Contact Us – Provide a phone number and email address that is answered. This can be a general office number if messages are returned. If you provide a cell phone number tell people if text is an appropriate contact option.

Careers – Provide a short overview about the general type of employee you want to hire. Include a link to the full position descriptions for the positions you have open. The full position description is important because it shows a prospective employee the duties they are expected to complete. There is always the “other duties as assigned” bullet, however, the description should provide a good picture of the duties you expect for an employee to be successful in that role.

Also, include how you want applicants to apply for an open position. Those options could consist of emailing a resume and cover letter or using a link to a company application. Always restate the email address that you want them to contact, even if it is the same as the general farm email address on the contact page. The less someone must search, the more likely they are to apply for your job.

Additional Pages

If you want to share more information, here are additional page ideas to consider.

Landowners – This page could be an overview of what you offer landlords that you rent farms from and how you work with landowners in a rental situation. Again, include who they need to contact if they are interested in discussing renting their farm to you. You can even consider a password protected page, accessible only to current landlords, where you can share more detailed information. 

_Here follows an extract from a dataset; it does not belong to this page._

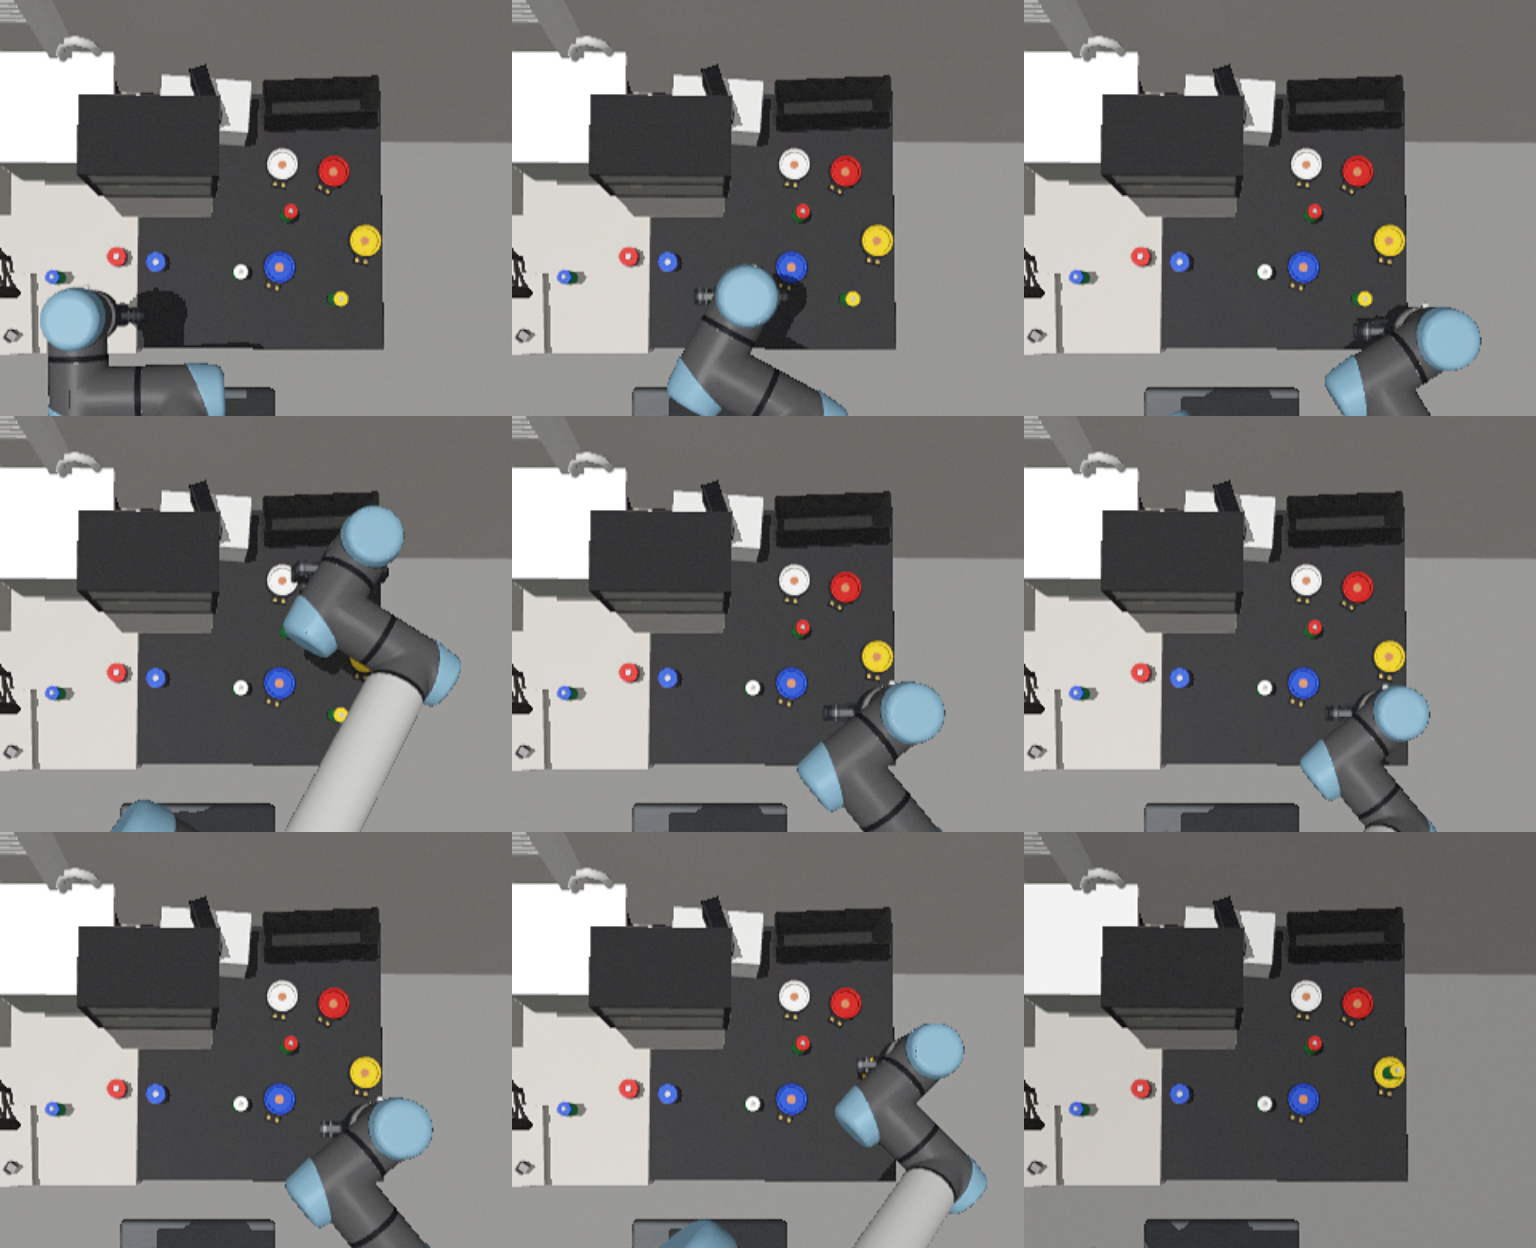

Photos and Video – Pages dedicated to both photos and videos make it easy for visitors to learn more about your farm. A picture is worth a thousand words and a video even more than that. Neither requires fancy equipment to obtain. Today’s smartphones make taking photos and videos easy.

 When making videos for websites, turn your camera horizontal for the best viewer experience. There are free and paid apps that allow you to edit videos on your phone. Be sure and listen to the background audio to see if you want to post it or remove the audio before posting the video.

Visitors like to see daily operations on your farm such as planting, harvesting, moving equipment or how your employees and family work together. Videos don’t need to be lengthy to convey the message. In some instances, the shorter the video, the more likely it will be watched.

What about social media?

If your farm is active on social media you should continue to be active on those platforms. A website will only help your social media as a website shows a presence online and in the social media arena. Social media is not a replacement for a website. Social media content is consumed immediately; the information on your website usually doesn’t change as frequently.

Not every farm wants to keep up with a social media presence, and that’s okay. A website gives you an online presence, which is helpful for prospective employees and landlords, without having the day-to-day maintenance of social media.

Your website can be as simple or complex as you want it to be. It can be managed by someone on the farm or outsourced to someone else. Don’t be intimidated by it – just give it a shot.